Shenzhen Metro Group, Vanke’s largest shareholder and state-owned lifeline, stepped in repeatedly throughout 2025—offering around 23.9 billion yuan in loans at roughly 2.3 percent interest to help Vanke stay afloat and avoid defaults. But even that well is running dry.

In October, the architect of those lifelines, Shenzhen Metro chairman Xin Jie, stepped down. His exit spoke louder than any statement. Observers saw it as policy in motion: the government is shifting from rescue to retreat.

“When the Avalanche Comes…”

A phrase now echoes across Chinese financial circles: “When the avalanche comes, no snowflake is innocent.” Zhu’s case fits that chilling narrative. Authorities in Shenzhen appear to be conducting a sweeping anti-corruption cleanup reaching far beyond property developers. Finance firms, tech ventures, and major conglomerates are all under the microscope.

Evergrande. Baoneng. Vanke. Each rode the property wave with leverage and financial engineering. Those tricks no longer work. Today, survival depends on real cash flow, not clever balance sheets.

Critics argue structural flaws helped create this disaster. Vanke’s executives held minimal shares, meaning management faced little personal risk when chasing aggressive strategies. As some observers put it, they enjoyed “responsibility without risk, benefits without alignment.”

The Fight for Survival

Now the biggest question is painfully simple: can Vanke be saved?

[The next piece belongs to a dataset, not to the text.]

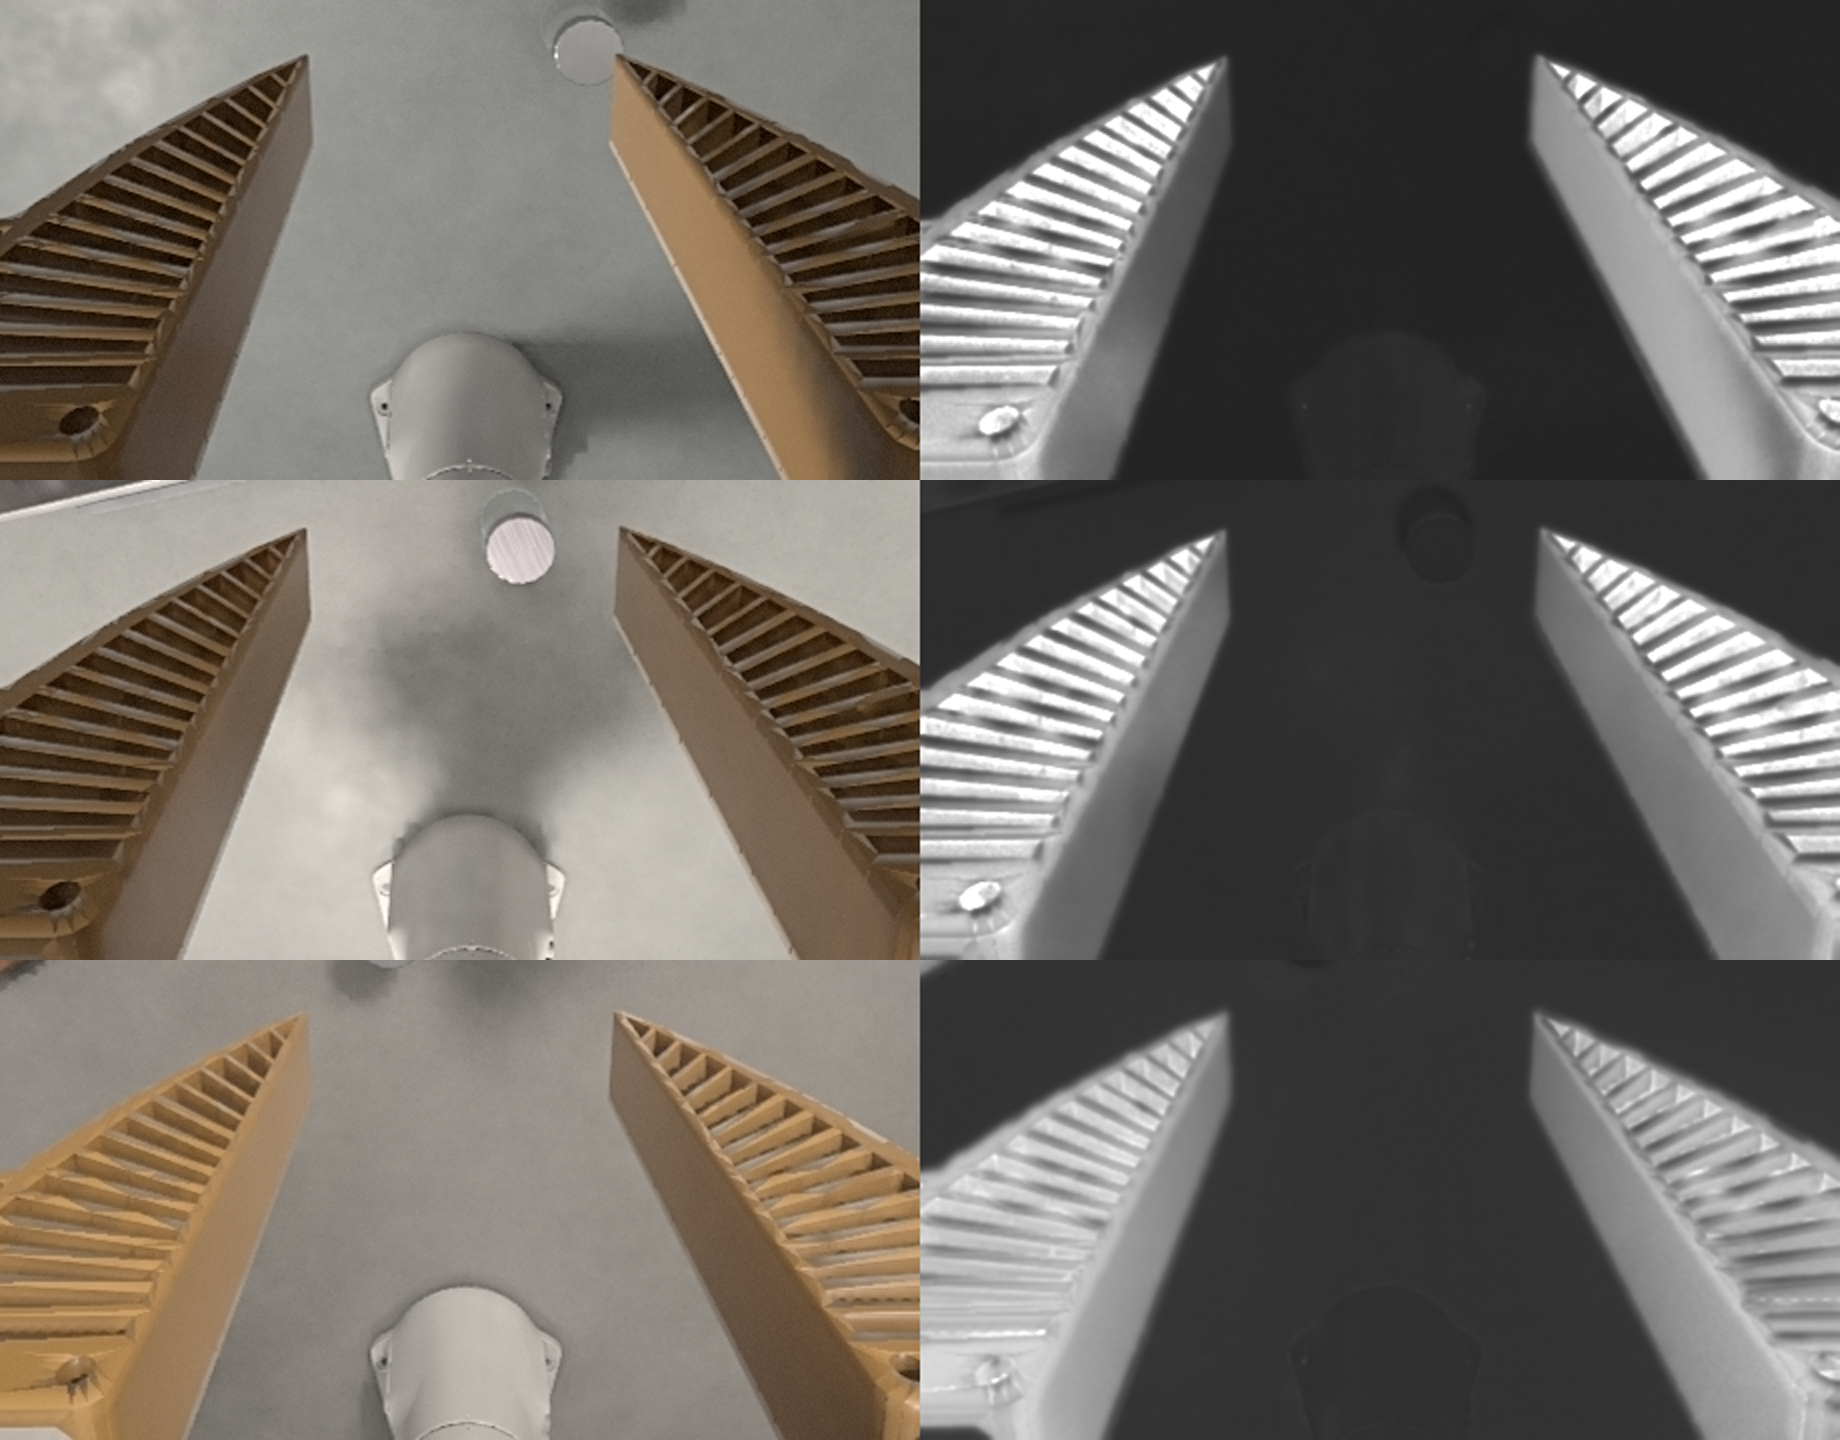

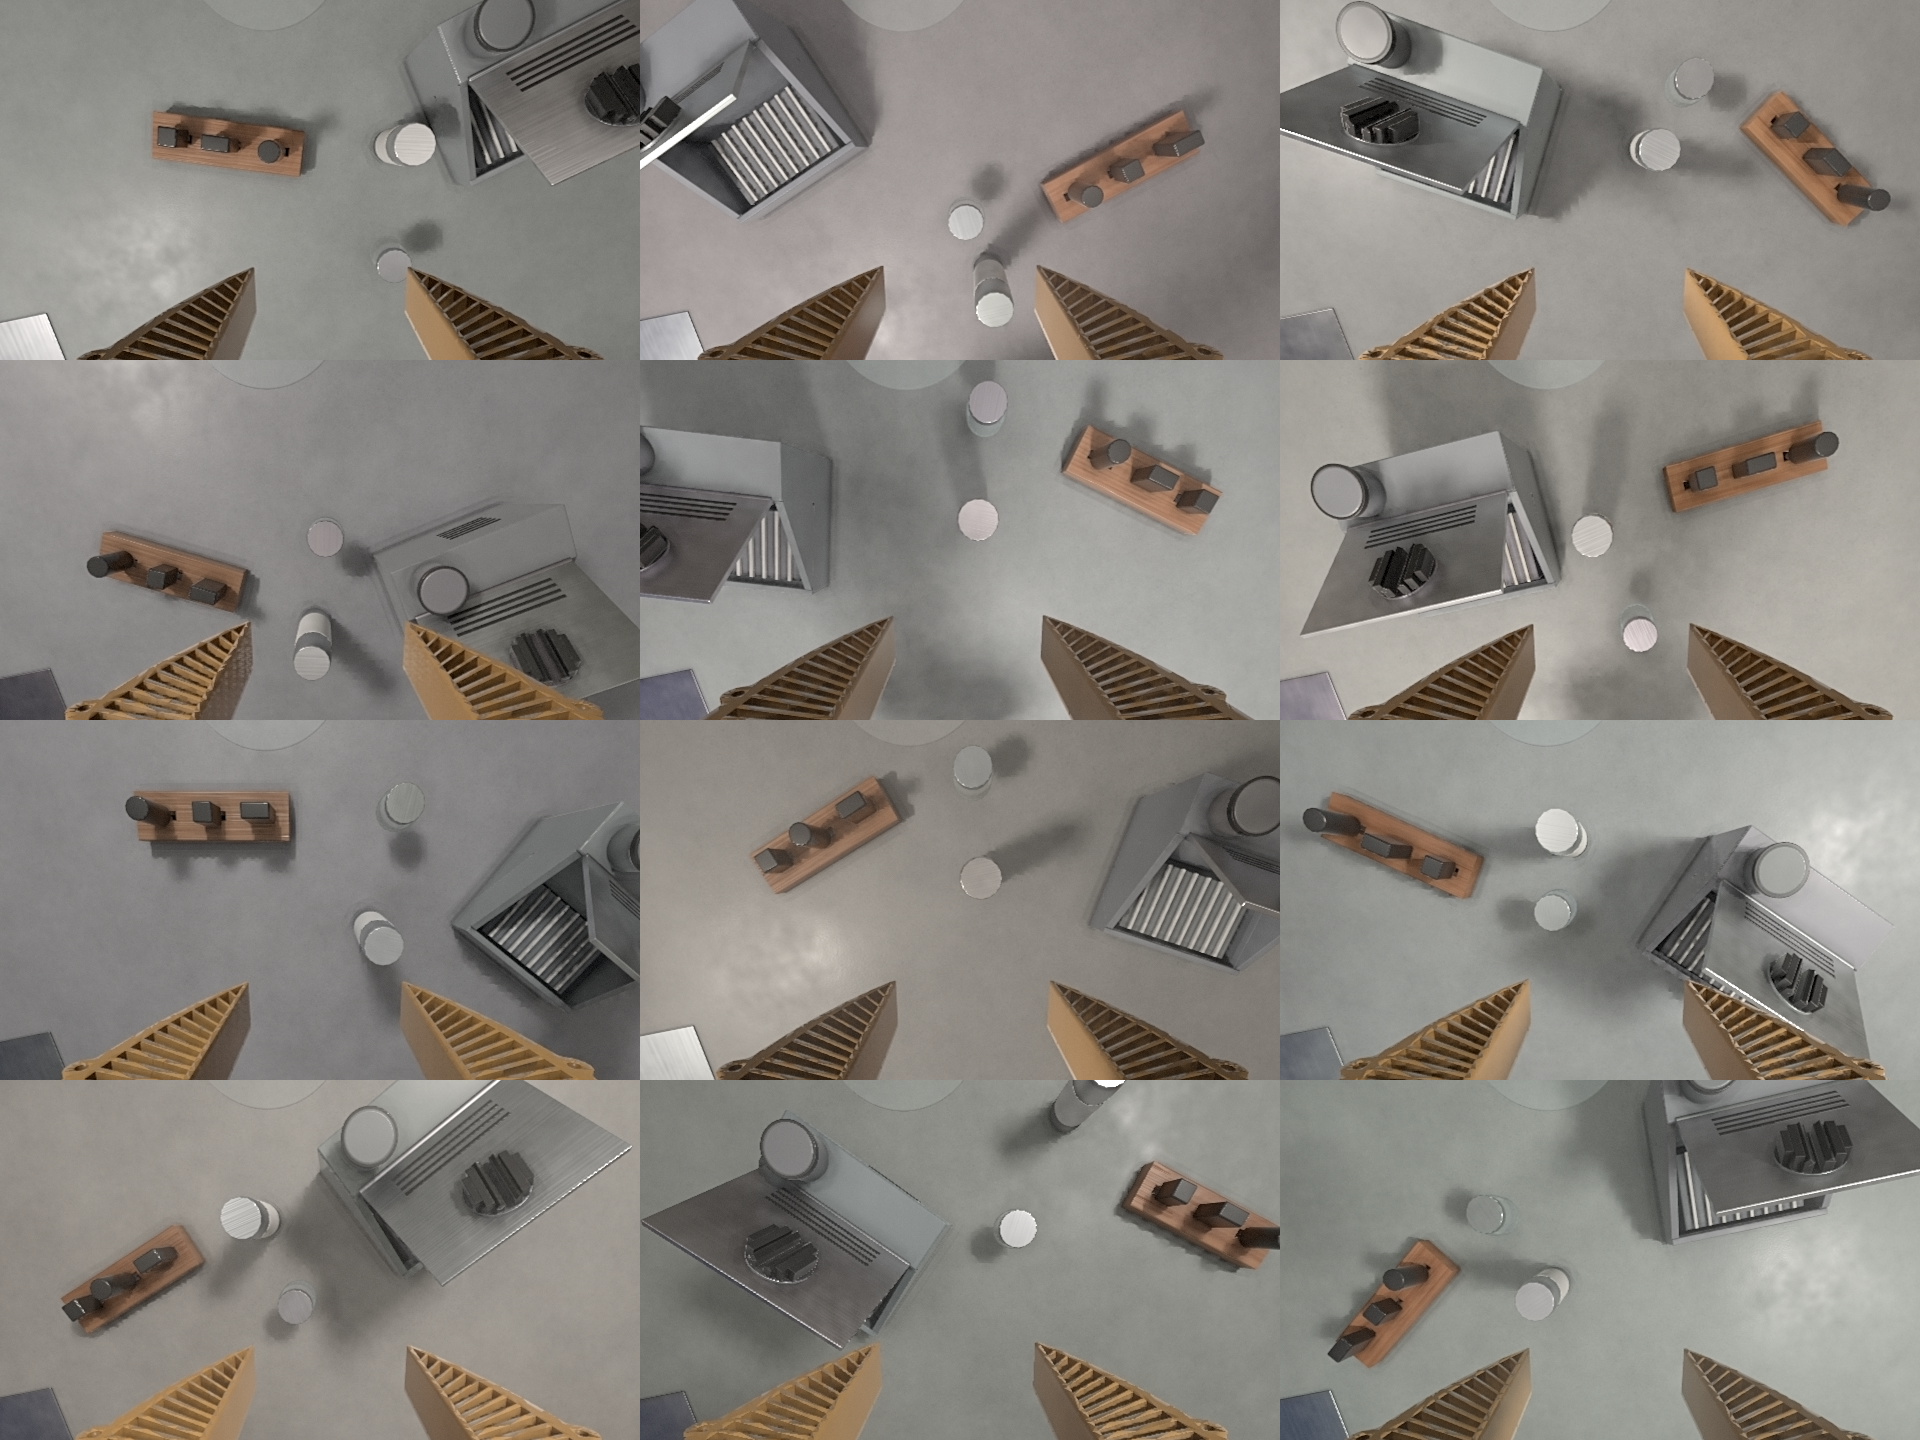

If Shenzhen Metro pulls back for good, analysts expect fire-sale asset disposals, creditor-first recoveries, and a desperate effort to shield state funds from losses. In the best-case scenario, Vanke shrinks into a leaner, survival-mode developer. In the worst, it heads down Evergrande’s path—restructuring, lawsuits, and years of uncertainty.

For homebuyers and retail investors who trusted Vanke’s once-pristine reputation, the collapse feels like betrayal. Online forums are flooded with anger, demands for prosecutions, calls for seizing assets, and dark jokes about executives who “moved tens of billions with a few signatures” while ordinary people foot the bill.

China’s broader message is unmistakable. Stimulus has limits. Markets will sort winners from losers. High-leverage real estate is finished. Bailouts belonged to yesterday. Accountability belongs to now.

Zhu Jiusheng, the man who helped build Vanke’s empire, now stands at the center of its possible collapse. His fate could define how China unwinds its property crisis—calmly and systematically, or chaotically and painfully. It may also decide whether the architects of the boom will finally answer for the bust.